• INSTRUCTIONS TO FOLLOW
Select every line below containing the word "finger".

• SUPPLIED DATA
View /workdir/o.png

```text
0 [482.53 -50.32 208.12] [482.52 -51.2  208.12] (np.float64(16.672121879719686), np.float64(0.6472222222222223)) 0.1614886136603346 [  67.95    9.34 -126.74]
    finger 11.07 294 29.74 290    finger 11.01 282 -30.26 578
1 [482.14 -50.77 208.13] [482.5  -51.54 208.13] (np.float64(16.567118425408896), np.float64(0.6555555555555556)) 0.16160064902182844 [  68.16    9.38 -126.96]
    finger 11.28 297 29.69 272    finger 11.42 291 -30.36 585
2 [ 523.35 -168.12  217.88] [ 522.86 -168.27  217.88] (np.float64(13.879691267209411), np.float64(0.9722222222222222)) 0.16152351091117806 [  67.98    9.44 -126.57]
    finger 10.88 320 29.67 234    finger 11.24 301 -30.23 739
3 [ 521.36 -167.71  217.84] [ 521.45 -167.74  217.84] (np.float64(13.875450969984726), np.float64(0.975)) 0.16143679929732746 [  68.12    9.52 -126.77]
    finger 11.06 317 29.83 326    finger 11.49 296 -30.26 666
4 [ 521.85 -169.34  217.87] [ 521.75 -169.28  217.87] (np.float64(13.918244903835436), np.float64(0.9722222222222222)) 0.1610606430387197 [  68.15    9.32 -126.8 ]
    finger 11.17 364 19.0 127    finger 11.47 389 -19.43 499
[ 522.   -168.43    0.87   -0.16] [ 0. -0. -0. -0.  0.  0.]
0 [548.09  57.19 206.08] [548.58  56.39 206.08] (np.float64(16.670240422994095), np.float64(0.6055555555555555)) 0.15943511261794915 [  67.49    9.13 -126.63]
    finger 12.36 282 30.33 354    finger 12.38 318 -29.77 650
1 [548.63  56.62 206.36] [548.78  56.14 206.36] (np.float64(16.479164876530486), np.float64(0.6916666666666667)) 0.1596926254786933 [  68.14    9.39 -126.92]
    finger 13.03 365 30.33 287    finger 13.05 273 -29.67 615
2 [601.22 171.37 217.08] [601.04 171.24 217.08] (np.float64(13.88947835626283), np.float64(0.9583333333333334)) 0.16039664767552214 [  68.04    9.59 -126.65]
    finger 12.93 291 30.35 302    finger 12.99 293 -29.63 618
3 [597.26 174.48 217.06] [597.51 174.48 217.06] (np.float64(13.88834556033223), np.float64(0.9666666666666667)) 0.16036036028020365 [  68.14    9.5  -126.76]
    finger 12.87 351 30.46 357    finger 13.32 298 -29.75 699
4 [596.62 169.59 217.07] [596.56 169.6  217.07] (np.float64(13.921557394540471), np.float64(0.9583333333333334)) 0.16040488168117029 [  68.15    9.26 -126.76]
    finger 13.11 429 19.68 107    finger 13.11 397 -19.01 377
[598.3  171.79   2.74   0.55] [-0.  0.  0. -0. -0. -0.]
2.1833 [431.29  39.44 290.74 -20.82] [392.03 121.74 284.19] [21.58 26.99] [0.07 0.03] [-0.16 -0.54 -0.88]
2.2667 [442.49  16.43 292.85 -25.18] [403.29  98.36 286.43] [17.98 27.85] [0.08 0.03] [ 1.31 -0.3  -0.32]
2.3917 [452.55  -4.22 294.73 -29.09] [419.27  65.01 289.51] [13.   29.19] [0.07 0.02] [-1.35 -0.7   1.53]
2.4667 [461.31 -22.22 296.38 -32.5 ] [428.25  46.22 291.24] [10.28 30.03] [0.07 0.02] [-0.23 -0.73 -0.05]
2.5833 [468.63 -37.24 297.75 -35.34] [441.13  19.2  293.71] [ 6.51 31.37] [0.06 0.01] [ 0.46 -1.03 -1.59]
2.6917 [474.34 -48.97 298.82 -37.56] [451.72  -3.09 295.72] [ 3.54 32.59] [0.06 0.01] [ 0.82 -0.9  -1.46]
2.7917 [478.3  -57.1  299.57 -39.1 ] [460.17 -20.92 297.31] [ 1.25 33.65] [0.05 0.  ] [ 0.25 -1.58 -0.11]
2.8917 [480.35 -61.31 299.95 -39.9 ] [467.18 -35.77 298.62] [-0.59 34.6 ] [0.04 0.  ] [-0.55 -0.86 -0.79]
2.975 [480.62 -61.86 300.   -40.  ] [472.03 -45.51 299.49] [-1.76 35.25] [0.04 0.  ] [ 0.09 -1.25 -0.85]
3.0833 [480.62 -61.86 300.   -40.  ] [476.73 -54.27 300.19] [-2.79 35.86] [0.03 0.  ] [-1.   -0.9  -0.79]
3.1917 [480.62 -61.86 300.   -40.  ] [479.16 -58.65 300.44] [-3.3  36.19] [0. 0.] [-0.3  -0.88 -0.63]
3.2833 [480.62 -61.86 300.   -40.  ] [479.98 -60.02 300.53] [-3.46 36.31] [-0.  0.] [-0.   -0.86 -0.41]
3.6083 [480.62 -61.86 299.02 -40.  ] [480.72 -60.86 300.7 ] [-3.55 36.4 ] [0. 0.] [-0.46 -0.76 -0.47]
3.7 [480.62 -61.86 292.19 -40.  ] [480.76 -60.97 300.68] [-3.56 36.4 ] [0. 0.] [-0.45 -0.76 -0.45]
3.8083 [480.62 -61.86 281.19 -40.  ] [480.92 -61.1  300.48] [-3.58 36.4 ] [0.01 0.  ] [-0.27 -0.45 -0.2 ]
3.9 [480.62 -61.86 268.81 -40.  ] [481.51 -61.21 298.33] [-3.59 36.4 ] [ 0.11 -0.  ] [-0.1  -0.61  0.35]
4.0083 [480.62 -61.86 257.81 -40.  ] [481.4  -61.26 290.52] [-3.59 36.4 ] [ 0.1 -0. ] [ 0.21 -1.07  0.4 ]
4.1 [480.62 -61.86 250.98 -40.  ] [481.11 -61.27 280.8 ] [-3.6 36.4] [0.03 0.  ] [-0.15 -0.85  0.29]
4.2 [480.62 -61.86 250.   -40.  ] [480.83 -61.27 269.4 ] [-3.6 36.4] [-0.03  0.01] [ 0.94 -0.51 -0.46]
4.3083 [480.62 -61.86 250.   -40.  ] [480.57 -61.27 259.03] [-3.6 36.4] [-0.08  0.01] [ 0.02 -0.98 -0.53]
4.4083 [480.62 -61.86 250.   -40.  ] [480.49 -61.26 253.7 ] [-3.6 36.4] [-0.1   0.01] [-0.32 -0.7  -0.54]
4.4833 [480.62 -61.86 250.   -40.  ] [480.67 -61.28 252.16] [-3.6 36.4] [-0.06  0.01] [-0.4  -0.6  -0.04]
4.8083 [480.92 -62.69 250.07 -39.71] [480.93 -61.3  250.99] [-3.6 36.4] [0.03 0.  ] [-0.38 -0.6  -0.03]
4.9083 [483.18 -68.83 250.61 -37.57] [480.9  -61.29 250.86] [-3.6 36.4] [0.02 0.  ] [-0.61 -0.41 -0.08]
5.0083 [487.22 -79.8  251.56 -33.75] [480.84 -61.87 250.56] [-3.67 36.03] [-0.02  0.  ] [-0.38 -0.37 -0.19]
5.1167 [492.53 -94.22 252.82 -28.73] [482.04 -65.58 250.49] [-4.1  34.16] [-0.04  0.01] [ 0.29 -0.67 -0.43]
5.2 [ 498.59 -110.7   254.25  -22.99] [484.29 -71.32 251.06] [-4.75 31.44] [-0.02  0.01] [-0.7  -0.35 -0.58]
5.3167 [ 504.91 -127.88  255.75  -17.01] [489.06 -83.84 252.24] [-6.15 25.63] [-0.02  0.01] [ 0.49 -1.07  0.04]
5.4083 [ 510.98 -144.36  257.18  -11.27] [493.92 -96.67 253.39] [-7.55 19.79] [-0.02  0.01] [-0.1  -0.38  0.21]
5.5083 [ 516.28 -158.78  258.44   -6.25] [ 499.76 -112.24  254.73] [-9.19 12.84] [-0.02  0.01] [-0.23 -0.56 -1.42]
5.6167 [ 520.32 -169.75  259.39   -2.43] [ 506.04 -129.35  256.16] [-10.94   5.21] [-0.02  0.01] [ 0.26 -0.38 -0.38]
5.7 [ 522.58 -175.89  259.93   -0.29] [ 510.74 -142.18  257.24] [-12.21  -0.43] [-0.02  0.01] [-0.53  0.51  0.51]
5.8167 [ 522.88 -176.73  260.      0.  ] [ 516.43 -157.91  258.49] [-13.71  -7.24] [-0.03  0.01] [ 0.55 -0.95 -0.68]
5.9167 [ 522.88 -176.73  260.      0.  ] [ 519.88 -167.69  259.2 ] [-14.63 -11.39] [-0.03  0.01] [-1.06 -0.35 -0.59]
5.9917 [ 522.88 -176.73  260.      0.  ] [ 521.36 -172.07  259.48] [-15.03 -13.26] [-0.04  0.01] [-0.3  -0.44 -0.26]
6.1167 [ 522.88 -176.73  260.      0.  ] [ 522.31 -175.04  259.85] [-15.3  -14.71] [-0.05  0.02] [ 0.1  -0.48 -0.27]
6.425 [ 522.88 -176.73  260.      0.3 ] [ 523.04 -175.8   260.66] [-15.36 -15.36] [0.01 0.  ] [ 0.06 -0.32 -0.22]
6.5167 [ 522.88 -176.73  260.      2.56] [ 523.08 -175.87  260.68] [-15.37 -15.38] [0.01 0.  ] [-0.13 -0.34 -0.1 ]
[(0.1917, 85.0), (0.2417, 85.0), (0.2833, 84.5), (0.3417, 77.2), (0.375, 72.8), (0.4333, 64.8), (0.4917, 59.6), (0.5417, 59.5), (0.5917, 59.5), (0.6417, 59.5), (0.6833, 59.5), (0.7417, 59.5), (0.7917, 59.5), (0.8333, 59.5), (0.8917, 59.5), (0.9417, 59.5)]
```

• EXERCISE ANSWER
    finger 11.07 294 29.74 290    finger 11.01 282 -30.26 578
    finger 11.28 297 29.69 272    finger 11.42 291 -30.36 585
    finger 10.88 320 29.67 234    finger 11.24 301 -30.23 739
    finger 11.06 317 29.83 326    finger 11.49 296 -30.26 666
    finger 11.17 364 19.0 127    finger 11.47 389 -19.43 499
    finger 12.36 282 30.33 354    finger 12.38 318 -29.77 650
    finger 13.03 365 30.33 287    finger 13.05 273 -29.67 615
    finger 12.93 291 30.35 302    finger 12.99 293 -29.63 618
    finger 12.87 351 30.46 357    finger 13.32 298 -29.75 699
    finger 13.11 429 19.68 107    finger 13.11 397 -19.01 377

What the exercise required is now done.